You cannot afford to be a case study in failed data science initiatives. This actually happens a lot:
You are excited about implementation. You hire a team and spend the next 2 years building a revolutionary big data model. It works, but it isn’t implementable. So you replace the team and spend another 2 years building a revolutionary big data model. The problem: the model isn’t “revolutionary” and the problem it solved is now 4 years old and quite irrelevant. All you have done is successfully verified what the naysayers had been saying for the last 4 years–this is an expensive waste of time, money, and resources.
Good luck surviving that board meeting.
Who to choose
As Contemporary Analysis (CAN) has helped over 100 companies implement data science, we have learned a few things about what works and doesn’t work (that’s why we have written this document). In fact, we created a proven process that works with companies of all sizes to stand up capabilities today, lay foundations for tomorrow, and cultivate the culture and team you can’t buy…the one you train from within. Given the right environment, you will have employees self select to be your data science team. They want to do this, they just don’t know how. With some polishing and mentorship, they grow into Data Scientists with a vested loyalty to the company who want to improve the company and make it more successful. Using CAN you can:
Have an instant data science team, train your internal data science team to take over, and then have mentors for your data science team as they mature.
We will partner with you to:
- Choose a first project that has merit and sets a tone for future projects.
- Open the minds of your management team to understand why this process is valuable.
- Bridge data sets that are complementary to one another but need to remain separate. Data innovation does not mean lack of data integrity.
- Train and encourage those in your organization to step forward and be the team you need moving forward.
- Make meaningful hires to fill in the skills gap that will exist as you build out your team.
- Mentor that team so they can feel secure enough to establish a culture of innovation to use data to solve problems, find efficiencies, and generally out pace your competition.
Even leaving is part of the process
The end of this process has to be you running your own data science team; so we build that into our process. We are not naive in thinking that you don’t want your own team. We agree good data science has to be run from within. Once the machine is built and we identify and train the internal person/people who can run it long term, we leave. No black boxes, no secret sauce. You own the know-how and the ability to move up the continuum.

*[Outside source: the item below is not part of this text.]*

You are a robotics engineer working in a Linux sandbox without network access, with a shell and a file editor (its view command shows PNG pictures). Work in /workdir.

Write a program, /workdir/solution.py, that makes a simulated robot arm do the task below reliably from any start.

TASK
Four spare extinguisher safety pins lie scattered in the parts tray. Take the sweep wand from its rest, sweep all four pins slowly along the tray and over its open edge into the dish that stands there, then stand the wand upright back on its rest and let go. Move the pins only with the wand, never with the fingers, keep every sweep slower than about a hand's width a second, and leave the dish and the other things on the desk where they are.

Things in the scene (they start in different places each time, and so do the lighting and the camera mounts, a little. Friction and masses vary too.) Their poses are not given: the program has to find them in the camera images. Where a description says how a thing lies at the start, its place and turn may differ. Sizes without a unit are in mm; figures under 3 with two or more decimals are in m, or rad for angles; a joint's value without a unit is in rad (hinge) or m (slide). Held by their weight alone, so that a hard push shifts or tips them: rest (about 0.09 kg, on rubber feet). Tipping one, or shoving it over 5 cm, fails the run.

We get to become peers and mentors to you and your team from then on; able to help with the next big project if needed, but always at arm’s length.
The parting shot.
Innovation is worth the pain of figuring this out. Your company will grow in value, EBITDA, influence, and a whole host of other ways we cannot begin to see. The flip side is to try this yourself. Years ago, at a CEO’s request, we were invited to present at a business who had been trying to figure out data science themselves. As we presented the roadmap, the first project, and our team, each head of each department said, “Well, we could do that…”
The CEO of the company stopped, took a deep breath, and looked into the eyes of his employees. He finally said, “THEN WHY HAVEN’T YOU DONE IT YET?”.
The answer of course is they can’t. They have never been tasked with improvement, and don’t have the skill set even if they were. They are sitting at the second step of eight in the continuum. The task of moving up requires a new and different type of employee. One the company most certainly doesn’t have yet.
Don’t be that CEO–the one that is missing a piece, the one who has a team who can’t see the whole elephant. Be the one that gives themselves and their company a chance of success by bringing on the most impactful employee your company has hired since…you.